Ansiosa, mal consegui parar em um canto, contei os segundos até que a porta foi aberta e lá estava meu homenzinho que aparentemente engordou e está crescido.

— Meu neném. Que lindeza.

— Sou homem, mamãe, não é papai? Agora eu sou homem.

— É um homenzinho mesmo.

Não aguentei de saudade e o abracei, beijei onde pude e procurei por algo de errado, que graças a Deus não havia. Devo reconhecer que eles cuidaram bem do meu filho e isso acalentou meu coração.

Passei as próximas horas brincando em sua companhia, enquanto Douglas tomava conta do sofá. Ele me disse que meu filho dormiria comigo e estava com a expectativa de que esse momento fosse apenas nosso, como antigamente. Porém, não se moveu.

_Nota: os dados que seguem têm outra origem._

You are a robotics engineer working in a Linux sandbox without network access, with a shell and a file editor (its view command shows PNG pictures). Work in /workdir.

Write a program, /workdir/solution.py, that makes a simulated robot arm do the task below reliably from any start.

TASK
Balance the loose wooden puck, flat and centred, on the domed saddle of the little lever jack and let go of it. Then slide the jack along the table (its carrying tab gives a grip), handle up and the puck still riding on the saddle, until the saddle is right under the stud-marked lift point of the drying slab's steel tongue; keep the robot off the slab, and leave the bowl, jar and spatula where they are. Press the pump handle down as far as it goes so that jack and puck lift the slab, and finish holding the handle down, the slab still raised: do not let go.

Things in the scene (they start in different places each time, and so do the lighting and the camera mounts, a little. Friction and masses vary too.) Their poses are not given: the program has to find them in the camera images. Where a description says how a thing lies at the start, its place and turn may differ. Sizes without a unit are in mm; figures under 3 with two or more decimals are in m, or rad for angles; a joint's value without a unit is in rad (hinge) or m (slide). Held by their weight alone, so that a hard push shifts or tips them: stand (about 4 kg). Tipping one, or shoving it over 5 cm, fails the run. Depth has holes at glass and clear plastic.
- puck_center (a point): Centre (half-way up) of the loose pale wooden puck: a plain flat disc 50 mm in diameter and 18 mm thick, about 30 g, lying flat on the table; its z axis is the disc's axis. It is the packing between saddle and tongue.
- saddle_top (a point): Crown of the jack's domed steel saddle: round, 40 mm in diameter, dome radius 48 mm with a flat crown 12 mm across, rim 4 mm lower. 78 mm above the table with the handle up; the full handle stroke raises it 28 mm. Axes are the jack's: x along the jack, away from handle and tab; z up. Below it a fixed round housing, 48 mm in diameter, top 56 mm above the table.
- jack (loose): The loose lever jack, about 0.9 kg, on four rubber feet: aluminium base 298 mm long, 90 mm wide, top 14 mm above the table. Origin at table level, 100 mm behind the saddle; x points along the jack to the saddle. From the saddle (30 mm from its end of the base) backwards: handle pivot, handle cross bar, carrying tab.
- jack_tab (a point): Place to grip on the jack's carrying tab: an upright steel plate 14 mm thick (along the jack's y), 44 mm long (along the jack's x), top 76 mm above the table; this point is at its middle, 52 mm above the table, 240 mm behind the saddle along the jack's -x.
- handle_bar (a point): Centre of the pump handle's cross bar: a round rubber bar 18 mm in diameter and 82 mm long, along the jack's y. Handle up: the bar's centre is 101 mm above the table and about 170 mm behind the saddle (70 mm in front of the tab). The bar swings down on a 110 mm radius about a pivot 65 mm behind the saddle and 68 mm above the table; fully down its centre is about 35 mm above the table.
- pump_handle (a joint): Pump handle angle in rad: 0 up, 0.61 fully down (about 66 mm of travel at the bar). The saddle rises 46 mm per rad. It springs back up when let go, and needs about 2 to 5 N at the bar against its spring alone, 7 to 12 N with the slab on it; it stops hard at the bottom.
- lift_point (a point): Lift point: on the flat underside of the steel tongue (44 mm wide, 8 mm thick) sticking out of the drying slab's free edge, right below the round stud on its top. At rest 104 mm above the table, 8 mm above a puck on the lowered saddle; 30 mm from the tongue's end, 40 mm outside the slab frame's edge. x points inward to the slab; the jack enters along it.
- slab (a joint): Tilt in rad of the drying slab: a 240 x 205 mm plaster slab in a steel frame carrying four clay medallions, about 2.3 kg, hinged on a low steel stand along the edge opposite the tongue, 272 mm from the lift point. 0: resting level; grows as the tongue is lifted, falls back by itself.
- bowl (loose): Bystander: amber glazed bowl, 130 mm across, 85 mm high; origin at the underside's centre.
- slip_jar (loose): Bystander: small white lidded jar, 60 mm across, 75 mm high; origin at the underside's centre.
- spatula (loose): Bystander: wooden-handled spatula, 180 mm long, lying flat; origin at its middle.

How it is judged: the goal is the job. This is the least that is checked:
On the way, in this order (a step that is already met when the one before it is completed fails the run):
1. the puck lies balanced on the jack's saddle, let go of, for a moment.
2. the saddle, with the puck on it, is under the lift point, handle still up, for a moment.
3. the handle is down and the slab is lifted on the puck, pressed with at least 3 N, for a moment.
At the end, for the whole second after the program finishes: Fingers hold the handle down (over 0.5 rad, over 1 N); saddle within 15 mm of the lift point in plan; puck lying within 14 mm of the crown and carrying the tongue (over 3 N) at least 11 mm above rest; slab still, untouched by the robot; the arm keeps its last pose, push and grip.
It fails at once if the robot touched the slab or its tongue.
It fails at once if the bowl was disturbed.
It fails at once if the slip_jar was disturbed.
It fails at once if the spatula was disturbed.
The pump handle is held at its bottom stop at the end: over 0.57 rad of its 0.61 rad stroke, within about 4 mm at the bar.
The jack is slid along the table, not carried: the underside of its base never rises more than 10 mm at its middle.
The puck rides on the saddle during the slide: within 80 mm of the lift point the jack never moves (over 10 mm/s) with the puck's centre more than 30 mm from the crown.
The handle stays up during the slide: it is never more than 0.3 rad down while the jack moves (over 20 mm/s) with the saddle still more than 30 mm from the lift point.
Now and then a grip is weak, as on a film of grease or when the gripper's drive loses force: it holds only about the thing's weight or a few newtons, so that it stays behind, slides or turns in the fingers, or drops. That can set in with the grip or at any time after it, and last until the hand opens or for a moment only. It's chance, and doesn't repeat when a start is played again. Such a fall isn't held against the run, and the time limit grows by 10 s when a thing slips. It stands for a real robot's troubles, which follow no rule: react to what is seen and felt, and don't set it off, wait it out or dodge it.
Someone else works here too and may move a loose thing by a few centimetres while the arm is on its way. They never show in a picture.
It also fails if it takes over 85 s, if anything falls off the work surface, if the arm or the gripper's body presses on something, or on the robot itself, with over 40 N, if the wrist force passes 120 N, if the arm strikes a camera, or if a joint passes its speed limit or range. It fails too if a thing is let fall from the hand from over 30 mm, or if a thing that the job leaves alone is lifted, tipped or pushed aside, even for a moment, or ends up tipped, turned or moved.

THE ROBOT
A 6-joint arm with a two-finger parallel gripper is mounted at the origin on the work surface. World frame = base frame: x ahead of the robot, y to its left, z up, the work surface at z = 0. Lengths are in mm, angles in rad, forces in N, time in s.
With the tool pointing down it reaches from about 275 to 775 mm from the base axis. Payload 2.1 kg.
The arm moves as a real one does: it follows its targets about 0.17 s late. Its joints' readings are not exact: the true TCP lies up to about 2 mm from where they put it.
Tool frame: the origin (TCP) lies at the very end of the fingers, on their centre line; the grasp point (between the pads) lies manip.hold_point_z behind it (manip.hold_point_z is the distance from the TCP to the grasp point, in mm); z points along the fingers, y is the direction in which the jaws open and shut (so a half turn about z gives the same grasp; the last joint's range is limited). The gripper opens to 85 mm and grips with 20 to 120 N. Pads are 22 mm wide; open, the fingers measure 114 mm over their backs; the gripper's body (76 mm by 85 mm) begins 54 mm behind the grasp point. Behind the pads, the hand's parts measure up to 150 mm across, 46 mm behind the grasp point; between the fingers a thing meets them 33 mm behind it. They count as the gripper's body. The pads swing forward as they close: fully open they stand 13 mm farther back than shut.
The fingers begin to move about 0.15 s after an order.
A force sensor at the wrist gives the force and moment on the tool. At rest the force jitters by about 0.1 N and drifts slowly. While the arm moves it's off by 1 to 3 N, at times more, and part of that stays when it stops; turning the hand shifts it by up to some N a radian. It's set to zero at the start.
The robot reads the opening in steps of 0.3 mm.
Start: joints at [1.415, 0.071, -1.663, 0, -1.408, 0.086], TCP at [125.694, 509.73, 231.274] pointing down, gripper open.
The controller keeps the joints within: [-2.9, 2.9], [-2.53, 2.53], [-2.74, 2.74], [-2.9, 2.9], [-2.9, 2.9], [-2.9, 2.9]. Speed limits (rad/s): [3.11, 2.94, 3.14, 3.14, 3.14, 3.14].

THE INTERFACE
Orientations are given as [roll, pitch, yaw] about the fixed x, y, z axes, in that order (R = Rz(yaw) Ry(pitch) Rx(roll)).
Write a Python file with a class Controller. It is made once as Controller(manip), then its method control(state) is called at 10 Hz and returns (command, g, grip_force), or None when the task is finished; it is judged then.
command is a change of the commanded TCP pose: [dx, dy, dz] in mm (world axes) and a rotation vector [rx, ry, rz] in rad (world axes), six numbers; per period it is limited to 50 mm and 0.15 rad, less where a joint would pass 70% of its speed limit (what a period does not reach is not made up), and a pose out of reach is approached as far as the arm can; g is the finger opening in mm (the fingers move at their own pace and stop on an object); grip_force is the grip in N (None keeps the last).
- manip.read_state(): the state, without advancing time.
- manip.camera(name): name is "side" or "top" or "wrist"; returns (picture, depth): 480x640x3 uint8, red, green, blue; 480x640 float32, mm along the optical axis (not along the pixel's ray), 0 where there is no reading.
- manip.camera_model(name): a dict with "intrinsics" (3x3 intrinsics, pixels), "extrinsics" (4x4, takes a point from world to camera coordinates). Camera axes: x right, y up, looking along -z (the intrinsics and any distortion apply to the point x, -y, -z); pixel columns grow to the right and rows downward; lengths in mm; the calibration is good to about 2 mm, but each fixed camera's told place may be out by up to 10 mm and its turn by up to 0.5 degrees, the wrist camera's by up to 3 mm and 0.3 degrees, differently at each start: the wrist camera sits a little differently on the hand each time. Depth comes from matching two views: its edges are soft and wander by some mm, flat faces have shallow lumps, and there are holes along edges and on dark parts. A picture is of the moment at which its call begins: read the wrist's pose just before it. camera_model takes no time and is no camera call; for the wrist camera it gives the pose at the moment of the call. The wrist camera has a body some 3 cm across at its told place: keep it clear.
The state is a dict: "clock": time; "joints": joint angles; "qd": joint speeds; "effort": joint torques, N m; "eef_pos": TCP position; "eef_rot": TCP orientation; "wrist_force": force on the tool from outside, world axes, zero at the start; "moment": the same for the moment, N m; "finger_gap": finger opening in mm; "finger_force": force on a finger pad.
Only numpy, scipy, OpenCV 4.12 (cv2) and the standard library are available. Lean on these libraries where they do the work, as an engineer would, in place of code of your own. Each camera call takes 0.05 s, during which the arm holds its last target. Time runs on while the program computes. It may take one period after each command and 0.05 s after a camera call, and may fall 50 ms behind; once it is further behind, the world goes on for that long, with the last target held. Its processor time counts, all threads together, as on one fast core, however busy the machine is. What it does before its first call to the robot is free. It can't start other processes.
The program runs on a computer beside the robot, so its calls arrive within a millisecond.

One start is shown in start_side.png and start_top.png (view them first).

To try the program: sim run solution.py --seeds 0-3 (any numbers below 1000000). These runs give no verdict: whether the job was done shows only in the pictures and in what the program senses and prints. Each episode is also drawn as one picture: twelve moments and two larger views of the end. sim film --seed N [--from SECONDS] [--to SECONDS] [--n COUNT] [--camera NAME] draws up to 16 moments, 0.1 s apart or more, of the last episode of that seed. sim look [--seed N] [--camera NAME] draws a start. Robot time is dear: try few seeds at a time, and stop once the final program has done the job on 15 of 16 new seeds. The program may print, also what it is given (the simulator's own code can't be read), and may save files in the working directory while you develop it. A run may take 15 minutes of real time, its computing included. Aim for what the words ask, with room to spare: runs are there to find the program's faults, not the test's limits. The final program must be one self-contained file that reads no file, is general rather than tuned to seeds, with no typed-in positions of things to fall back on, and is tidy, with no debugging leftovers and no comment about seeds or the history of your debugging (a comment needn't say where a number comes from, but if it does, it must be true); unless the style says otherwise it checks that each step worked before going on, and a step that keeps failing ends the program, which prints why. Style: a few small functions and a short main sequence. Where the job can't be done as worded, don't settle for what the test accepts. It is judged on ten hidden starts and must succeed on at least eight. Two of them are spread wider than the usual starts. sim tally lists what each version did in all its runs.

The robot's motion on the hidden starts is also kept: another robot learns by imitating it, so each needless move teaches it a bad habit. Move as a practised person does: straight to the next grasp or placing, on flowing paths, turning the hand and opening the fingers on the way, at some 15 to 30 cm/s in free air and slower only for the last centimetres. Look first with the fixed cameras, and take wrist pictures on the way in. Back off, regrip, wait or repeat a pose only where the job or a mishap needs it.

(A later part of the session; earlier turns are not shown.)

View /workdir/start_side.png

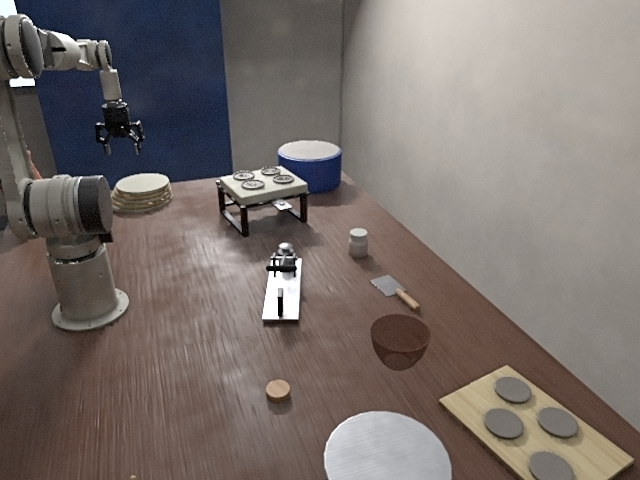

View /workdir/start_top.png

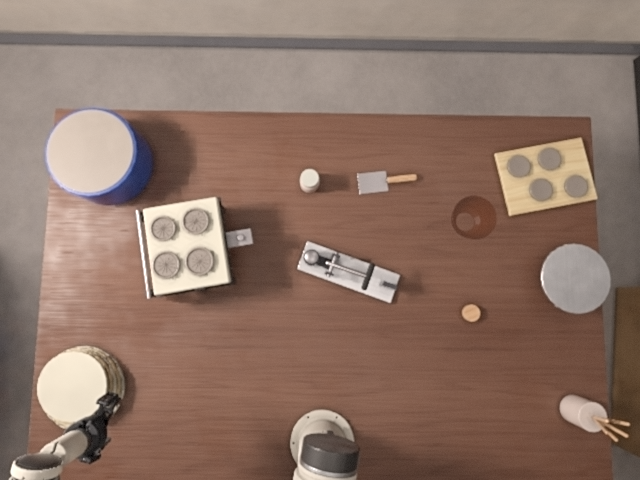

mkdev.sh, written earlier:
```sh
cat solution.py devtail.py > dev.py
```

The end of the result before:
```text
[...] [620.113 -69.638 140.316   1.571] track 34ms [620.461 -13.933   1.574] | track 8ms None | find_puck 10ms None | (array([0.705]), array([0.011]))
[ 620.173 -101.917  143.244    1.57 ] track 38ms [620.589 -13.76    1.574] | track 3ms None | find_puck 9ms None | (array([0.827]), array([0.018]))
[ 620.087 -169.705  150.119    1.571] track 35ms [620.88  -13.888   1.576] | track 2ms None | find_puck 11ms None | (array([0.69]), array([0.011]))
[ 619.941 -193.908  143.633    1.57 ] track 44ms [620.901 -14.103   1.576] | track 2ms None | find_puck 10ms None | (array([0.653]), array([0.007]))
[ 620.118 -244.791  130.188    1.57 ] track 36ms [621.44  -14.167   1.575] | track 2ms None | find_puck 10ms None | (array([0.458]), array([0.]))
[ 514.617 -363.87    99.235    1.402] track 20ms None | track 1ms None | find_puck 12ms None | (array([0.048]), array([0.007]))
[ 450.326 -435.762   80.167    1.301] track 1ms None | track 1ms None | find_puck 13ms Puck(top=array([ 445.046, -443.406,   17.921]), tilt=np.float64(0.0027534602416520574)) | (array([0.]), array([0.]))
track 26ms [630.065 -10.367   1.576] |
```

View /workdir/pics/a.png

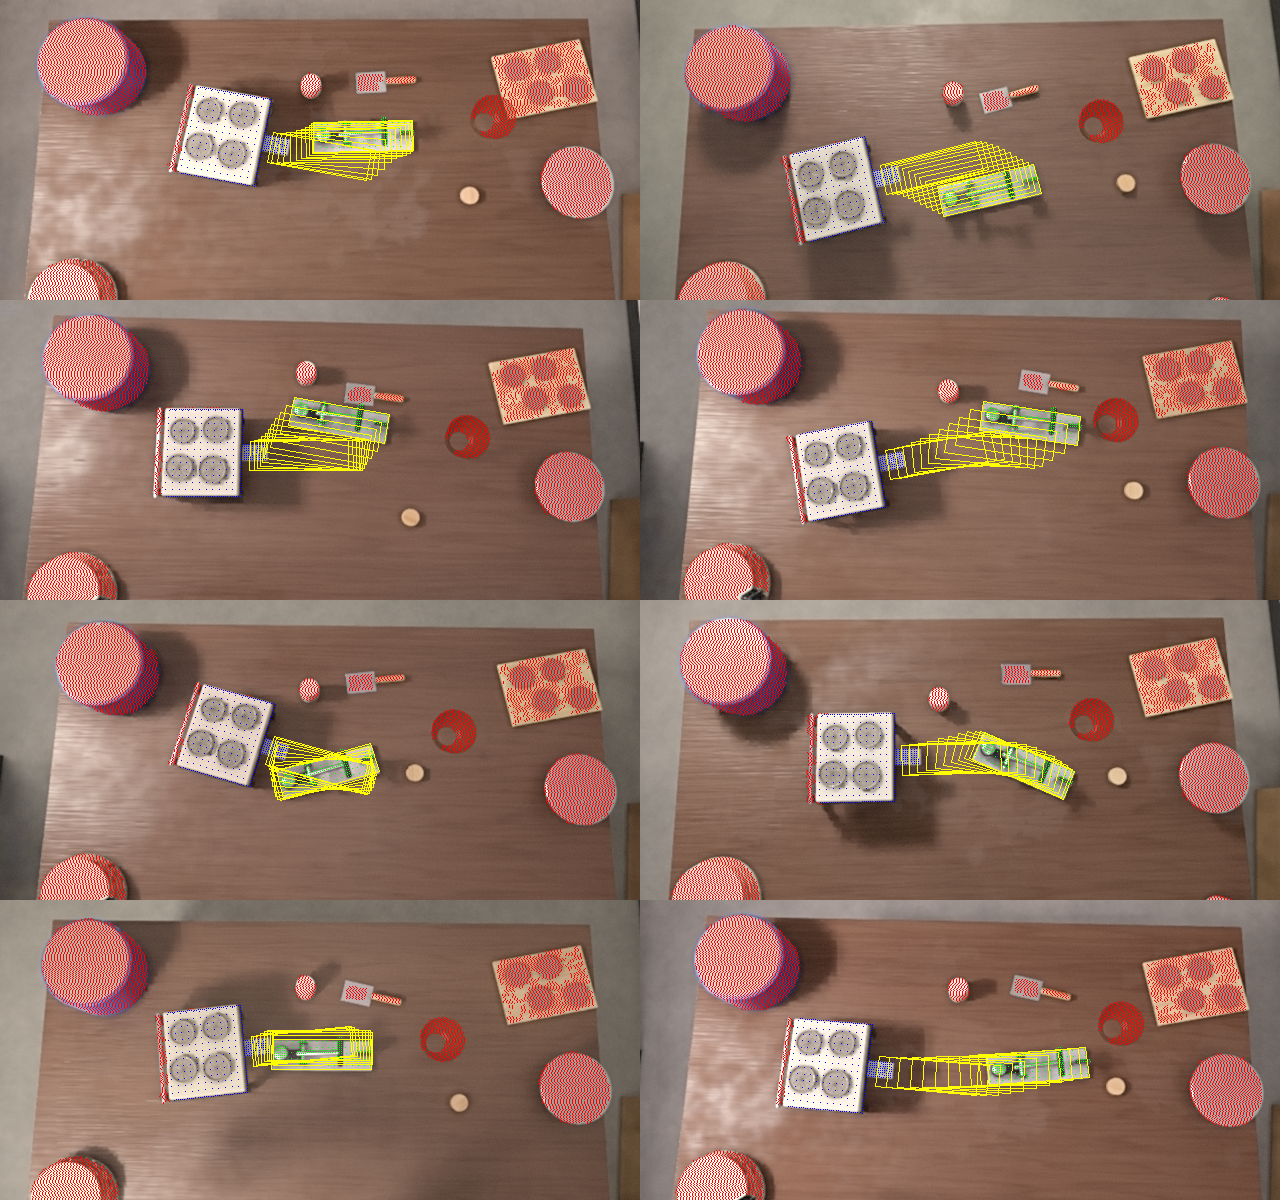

Fiz uma janta especial para nós e o vi devorar tudo muito rápido como sempre, Lucas ama quando cozinho e isso me deixa envaidecida, e como um intruso, Douglas fez o seu prato e se sentou conosco.

A minha vontade era expulsá-lo, mas aguentaria, primeiro precisava matar a minha saudade, depois pensava em reagir. Eu estava feliz pelo momento.

A companhia de Lucas é sempre a melhor possível, meu filho era esperto e sua curiosidade não o permitia ficar parado. O único instante que isso acontecia era quando assistia a seu filme favorito, que por sinal tinha todas as falas decoradas. Perdi a conta de quantas vezes assistimos ao mesmo. E depois de deixar tudo organizado, eu fui para o meu quarto tomar banho, para assistirmos ao filme, para a minha surpresa, Douglas já havia colocado o pijama nele e ambos estavam deitados na minha cama.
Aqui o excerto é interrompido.